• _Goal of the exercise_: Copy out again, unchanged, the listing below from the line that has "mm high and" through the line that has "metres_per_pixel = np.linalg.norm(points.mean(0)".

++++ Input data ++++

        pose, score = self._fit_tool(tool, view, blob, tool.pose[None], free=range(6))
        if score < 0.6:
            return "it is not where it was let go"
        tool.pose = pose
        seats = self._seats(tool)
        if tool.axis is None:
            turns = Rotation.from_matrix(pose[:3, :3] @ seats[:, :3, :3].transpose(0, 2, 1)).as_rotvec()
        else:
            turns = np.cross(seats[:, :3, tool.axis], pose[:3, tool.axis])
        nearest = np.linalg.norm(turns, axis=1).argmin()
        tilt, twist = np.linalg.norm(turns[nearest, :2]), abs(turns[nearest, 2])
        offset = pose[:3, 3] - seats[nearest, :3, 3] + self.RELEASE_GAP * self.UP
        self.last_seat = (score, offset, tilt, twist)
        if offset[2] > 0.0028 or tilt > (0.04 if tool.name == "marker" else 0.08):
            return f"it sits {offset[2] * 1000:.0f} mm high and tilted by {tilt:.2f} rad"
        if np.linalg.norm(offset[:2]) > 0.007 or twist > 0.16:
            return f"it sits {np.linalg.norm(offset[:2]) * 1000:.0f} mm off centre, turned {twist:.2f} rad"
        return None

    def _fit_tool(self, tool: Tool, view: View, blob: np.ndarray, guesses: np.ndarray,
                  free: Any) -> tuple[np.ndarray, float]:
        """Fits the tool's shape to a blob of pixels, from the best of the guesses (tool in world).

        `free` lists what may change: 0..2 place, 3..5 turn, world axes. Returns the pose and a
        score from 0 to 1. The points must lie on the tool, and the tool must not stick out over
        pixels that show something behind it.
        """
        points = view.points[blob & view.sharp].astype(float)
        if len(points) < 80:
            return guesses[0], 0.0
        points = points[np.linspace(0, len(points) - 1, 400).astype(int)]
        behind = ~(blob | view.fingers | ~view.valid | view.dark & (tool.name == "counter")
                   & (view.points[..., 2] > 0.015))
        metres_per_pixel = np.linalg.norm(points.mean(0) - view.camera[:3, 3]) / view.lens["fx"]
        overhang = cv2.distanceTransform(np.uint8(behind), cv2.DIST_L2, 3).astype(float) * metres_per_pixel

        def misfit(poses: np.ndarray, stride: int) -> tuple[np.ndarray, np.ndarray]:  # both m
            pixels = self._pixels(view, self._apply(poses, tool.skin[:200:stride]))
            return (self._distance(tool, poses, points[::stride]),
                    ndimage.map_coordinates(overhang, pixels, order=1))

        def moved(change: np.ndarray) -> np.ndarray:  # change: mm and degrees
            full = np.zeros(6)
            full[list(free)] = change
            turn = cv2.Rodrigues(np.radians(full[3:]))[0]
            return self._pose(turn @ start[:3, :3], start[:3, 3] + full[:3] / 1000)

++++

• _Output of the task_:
            return f"it sits {offset[2] * 1000:.0f} mm high and tilted by {tilt:.2f} rad"
        if np.linalg.norm(offset[:2]) > 0.007 or twist > 0.16:
            return f"it sits {np.linalg.norm(offset[:2]) * 1000:.0f} mm off centre, turned {twist:.2f} rad"
        return None

    def _fit_tool(self, tool: Tool, view: View, blob: np.ndarray, guesses: np.ndarray,
                  free: Any) -> tuple[np.ndarray, float]:
        """Fits the tool's shape to a blob of pixels, from the best of the guesses (tool in world).

        `free` lists what may change: 0..2 place, 3..5 turn, world axes. Returns the pose and a
        score from 0 to 1. The points must lie on the tool, and the tool must not stick out over
        pixels that show something behind it.
        """
        points = view.points[blob & view.sharp].astype(float)
        if len(points) < 80:
            return guesses[0], 0.0
        points = points[np.linspace(0, len(points) - 1, 400).astype(int)]
        behind = ~(blob | view.fingers | ~view.valid | view.dark & (tool.name == "counter")
                   & (view.points[..., 2] > 0.015))
        metres_per_pixel = np.linalg.norm(points.mean(0) - view.camera[:3, 3]) / view.lens["fx"]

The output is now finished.